Suppose you have a client who has made an application for a Business Innovation and Investment (Provisional) visa, Subclass 188 under the Significant Investor Stream (wouldn’t all RMAs like to have such clients!)?

Suppose further that the application has been refused at first instance by the Department and then an application for merits review has been made to the Tribunal.

Suppose yet further that at the hearing the Tribunal raises an issue as to whether the applicant has yet made the “complying investment”. 

If that investment has not yet been made, but the Tribunal is told by the applicant that it will be made within a short period of time, can the Tribunal refuse to grant an adjournment to allow time for the investment to be made, and proceed to affirm the refusal of the visa application?

Or is it “jurisdictional error” for the Tribunal to refuse to grant an adjournment in this scenario?
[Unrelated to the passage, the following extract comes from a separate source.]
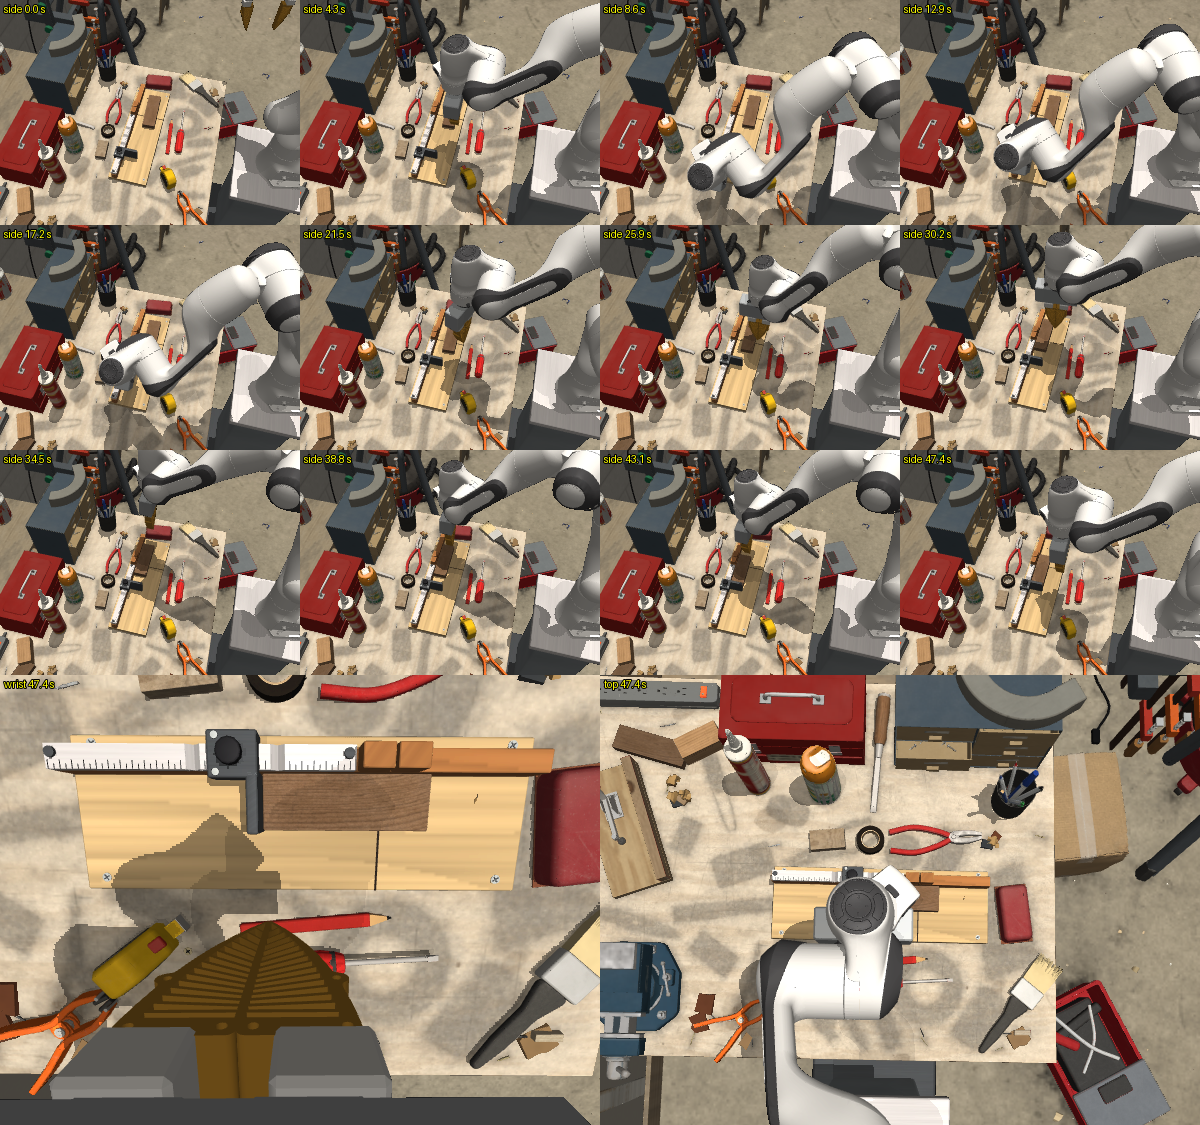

This question was considered in the case of Zhang v Minister for Immigration & Anor  (2017) FCCA 134 (30 January 2017).

Here’s the background of the case:

The Department’s policy regarding the timing of the requirement for making the complying investment specifies that an applicant should not be invited to make a complying investment until “the final stage of processing the visa application”.  The policy also says that officers are not to invite applicants to make complying investments until the applicant and family members have been assessed as meeting all other relevant criteria for the grant of the visa. And furthermore, policy goes on to say that in circumstances where an applicant needs to liquidate assets to make the complying investment, they should be given 70 days to liquidate the relevant investment and then to provide the Department with evidence that the complying investment has been made.

What happened in this case was that the applicant, a citizen of China, was planning to rely on funds that were a gift from her father, who had a successful construction business, to make the complying investment.
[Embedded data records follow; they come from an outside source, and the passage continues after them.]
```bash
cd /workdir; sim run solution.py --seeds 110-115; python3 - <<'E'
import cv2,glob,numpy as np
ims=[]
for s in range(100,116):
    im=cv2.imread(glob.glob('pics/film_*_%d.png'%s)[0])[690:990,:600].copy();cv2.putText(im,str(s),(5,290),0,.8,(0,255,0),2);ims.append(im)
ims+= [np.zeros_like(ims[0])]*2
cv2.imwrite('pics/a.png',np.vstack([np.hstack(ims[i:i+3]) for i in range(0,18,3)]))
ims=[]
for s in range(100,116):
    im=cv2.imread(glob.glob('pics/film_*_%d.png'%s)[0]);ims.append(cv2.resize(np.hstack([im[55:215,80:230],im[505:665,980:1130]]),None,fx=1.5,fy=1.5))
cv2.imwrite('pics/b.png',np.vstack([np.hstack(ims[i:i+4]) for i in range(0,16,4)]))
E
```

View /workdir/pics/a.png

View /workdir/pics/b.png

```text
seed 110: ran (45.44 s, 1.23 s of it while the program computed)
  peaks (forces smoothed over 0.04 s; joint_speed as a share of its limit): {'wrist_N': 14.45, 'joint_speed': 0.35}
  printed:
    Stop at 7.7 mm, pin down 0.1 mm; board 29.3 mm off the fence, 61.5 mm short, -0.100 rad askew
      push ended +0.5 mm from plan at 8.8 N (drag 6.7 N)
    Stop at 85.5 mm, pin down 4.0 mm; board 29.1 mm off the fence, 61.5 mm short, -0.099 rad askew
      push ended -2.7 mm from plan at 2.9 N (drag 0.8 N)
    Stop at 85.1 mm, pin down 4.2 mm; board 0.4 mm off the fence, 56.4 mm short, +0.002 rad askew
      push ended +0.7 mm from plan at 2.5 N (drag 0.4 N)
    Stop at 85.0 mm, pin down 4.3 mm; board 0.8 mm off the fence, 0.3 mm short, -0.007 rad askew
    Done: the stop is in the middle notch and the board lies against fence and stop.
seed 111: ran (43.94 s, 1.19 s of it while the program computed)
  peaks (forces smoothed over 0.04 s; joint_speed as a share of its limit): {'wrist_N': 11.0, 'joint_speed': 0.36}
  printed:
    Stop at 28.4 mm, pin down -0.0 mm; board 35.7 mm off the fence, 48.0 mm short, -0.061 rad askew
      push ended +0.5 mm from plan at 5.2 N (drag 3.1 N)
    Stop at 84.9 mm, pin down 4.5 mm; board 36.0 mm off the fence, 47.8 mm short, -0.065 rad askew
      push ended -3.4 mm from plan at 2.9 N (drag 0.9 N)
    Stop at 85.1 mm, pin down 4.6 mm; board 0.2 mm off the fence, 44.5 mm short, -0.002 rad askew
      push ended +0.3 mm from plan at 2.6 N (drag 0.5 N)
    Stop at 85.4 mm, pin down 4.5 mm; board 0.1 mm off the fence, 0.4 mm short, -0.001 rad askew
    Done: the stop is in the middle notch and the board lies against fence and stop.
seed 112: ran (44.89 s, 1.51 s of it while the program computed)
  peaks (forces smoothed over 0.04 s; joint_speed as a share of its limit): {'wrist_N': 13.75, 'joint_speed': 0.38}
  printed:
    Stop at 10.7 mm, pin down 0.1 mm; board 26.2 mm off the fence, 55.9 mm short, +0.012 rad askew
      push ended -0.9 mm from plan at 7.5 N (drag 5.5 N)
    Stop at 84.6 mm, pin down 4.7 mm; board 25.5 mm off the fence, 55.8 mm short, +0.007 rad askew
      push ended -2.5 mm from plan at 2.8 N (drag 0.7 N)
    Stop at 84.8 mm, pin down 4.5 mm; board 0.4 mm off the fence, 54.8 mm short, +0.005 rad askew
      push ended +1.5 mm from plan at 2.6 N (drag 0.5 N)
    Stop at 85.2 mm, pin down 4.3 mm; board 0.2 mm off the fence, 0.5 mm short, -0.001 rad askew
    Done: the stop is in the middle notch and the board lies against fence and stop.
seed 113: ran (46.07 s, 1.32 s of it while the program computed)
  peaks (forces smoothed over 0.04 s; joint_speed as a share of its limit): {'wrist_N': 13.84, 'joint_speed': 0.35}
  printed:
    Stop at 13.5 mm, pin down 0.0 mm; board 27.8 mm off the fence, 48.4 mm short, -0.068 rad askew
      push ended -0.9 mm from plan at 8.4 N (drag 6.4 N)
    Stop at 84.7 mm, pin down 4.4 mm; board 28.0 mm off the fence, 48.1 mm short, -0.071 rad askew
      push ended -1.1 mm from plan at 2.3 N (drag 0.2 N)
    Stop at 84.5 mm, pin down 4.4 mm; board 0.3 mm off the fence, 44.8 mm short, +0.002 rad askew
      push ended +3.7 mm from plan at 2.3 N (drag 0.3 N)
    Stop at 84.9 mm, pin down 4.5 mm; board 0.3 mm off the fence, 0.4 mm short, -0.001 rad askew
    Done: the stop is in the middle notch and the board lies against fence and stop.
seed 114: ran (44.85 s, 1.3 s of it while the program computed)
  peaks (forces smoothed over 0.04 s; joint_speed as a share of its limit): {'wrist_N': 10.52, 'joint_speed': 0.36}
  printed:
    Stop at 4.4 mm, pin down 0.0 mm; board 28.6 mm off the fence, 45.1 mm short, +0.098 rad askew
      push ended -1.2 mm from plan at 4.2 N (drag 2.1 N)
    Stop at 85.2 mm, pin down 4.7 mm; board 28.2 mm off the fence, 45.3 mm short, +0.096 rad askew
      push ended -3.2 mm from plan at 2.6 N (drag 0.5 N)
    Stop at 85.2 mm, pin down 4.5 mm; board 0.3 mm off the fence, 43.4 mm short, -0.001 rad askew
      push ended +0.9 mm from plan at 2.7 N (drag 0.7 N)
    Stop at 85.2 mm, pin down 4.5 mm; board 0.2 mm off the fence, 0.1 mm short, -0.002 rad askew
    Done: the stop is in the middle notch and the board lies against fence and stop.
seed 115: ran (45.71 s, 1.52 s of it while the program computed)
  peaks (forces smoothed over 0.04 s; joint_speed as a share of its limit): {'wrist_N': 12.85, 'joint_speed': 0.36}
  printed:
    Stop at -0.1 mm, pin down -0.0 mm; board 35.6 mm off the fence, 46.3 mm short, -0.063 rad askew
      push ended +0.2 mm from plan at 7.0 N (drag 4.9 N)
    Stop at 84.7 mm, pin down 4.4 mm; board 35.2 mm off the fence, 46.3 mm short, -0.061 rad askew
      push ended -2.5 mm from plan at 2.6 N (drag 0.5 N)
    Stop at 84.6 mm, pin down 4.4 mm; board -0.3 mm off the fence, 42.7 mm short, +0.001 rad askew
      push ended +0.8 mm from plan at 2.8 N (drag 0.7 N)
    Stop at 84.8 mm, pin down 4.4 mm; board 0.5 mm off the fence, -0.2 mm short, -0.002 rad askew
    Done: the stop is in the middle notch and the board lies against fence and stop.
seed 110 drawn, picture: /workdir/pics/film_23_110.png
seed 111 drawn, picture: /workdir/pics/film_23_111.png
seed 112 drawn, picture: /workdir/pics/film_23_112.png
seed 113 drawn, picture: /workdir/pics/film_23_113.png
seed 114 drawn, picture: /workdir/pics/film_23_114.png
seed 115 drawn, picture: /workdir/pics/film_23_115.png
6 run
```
The application was refused in February 2015, on the basis that the department’s reviewing officer was not satisfied that the funds that would be used to make the complying investment were unencumbered and had been lawfully acquired.

The applicant sought merits review of the refusal of her application in March 2015.

In April 2016, the Tribunal issued an invitation to the applicant to attend a hearing scheduled in June 2016, and requested that any additional documents on which the applicant wished to rely should be submitted by late May 20016. In the event, the hearing was adjourned  until late July 2016; before the hearing, the applicant was given another written invitation which notified her that she should submit any further materials that she wished to rely upon to the Tribunal 7 days before the hearing.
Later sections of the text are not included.